Grant Thornton queries auditor attestation on ICFR proposal

Jul 26, 2019
SEC wants to exempt smaller companies Sarbanes-Oxley requirement

Grant Thornton has raised concerns about a plan to exempt smaller companies from a key component of the Sarbanes-Oxley Act reforms, although the change is being welcomed by companies that would avoid the compliance burden.

The SEC has proposed amending its accelerated filer and large accelerated filer definitions in an effort to lower compliance costs for certain lower-revenue companies. Specifically, the planned changes would mean companies with less than $100 mn in revenues no longer have to obtain an attestation of their internal control over financial reporting (ICFR) from an independent outside auditor.

To reach this outcome, the proposal would:

  • Exclude from the accelerated and large accelerated filer definitions an issuer that is eligible to be a smaller reporting company (SRC) and had revenues of less than $100 mn in the most recent fiscal year. SRCs are companies with annual revenues of less than $100 mn, if they have no public float, or a public float of less than $700 mn
  • Increase the transition thresholds for accelerated and large accelerated filers becoming a non-accelerated filer from $50 mn to $60 mn and for exiting large accelerated filer status from $500 mn to $560 mn
  • Add a revenue test to the transition thresholds for exiting both accelerated and large accelerated filer status.

However, the amendments would not change other key Sarbanes-Oxley measures such as independent audit committee requirements, CEO and CFO certifications of financial reports or the requirement that companies establish, maintain and assess the effectiveness of their ICFR.

‘The proposed rules build on the Jobs Act of 2012 and are aimed at a subset of smaller companies where the additional requirement of an ICFR auditor attestation may not be an efficient way of benefiting and protecting investors,’ SEC chair Jay Clayton said in a statement announcing the plans.

‘Investors in these lower-revenue companies will benefit from more tailored control requirements. Many of these smaller companies – including biotech and health care companies – will be able to redirect the savings into growing their companies by investing in research and human capital.’

His sentiments are echoed in several comment letters filed on the proposals by corporate officials.

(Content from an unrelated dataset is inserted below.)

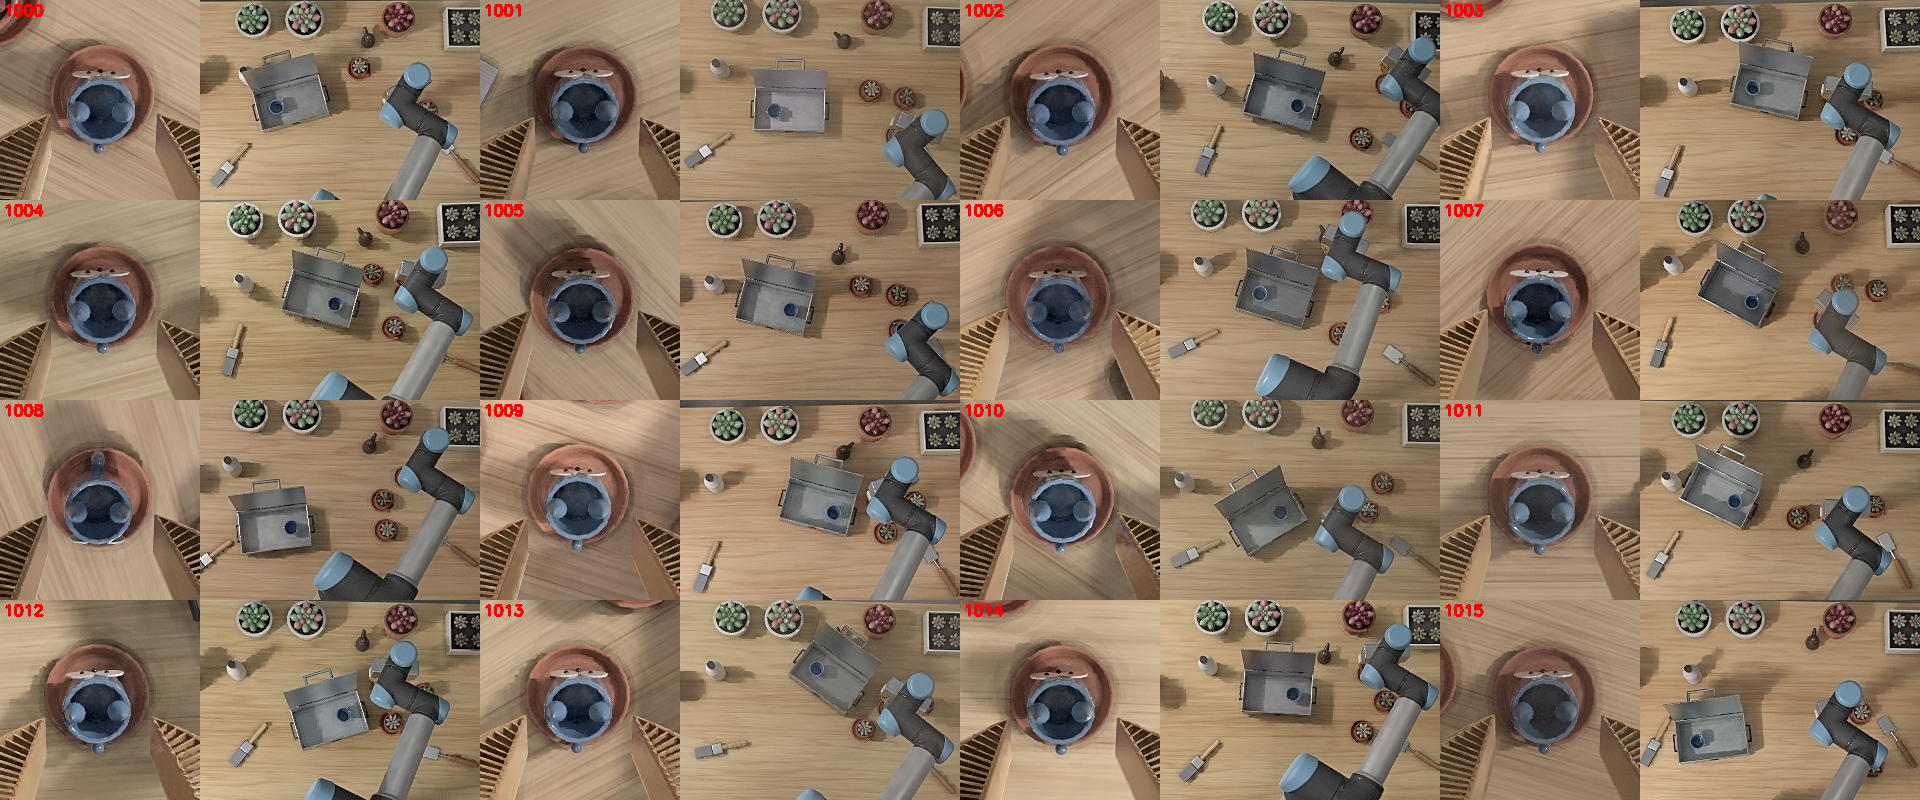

Damian Finio, CFO of Teligent, writes: ‘The certainty and predictability provided by the proposed rule will enable small public companies like ours to prioritize investments in factors that actually determine success or failure in the pharmaceutical industry, such as the science and technology underpinning our company’s potential, expanding our product pipeline.’

In another letter, Christopher Cole, executive vice president and senior regulatory counsel with the Independent Community Bankers of America, writes: ‘In general, we are not concerned that investors might receive less disclosures about material weaknesses in ICFR if the proposal is implemented since non-accelerated filers will remain subject to all the other requirements of accelerated and large accelerated filers including the requirements for establishing, maintaining, and assessing the effectiveness of ICFR and for management to assess internal controls.’

But Grant Thornton has doubts. ‘[W]e believe the auditor attestation on ICFR is an important element of investor protection that promotes accurate ICFR disclosures by management, increases the effectiveness of ICFR and reduces the rate of material misstatements,’ writes Bert Fox, national managing partner of professional standards at the audit firm.

He adds: ‘We believe the proposal would reduce the level of protection afforded to investors in the impacted issuers that would no longer be required to obtain an auditor attestation on ICFR. Accordingly, we do not support the proposed amendments.’

Smaller companies often have limited access to resources such as accounting employees and IT systems, which could increase the risk that they have ineffective ICFR, Fox says. He points to figures in the SEC proposal indicating that between 2014 and 2018, 40.1 percent of non-accelerated filers on average reported ineffective ICFR, compared to 8.8 percent and 4.1 percent of accelerated and large accelerated filers.

‘Further, we believe the auditor attestation on ICFR facilitates the identification and disclosure of material weaknesses by promoting increased management accountability, as well as potentially exposing management to additional expertise regarding methodologies to evaluate the effectiveness of ICFR,’ Fox writes. ‘Auditor involvement may also lead to more timely identification of deficiencies and significant deficiencies, thus reducing the likelihood of a future material weakness.’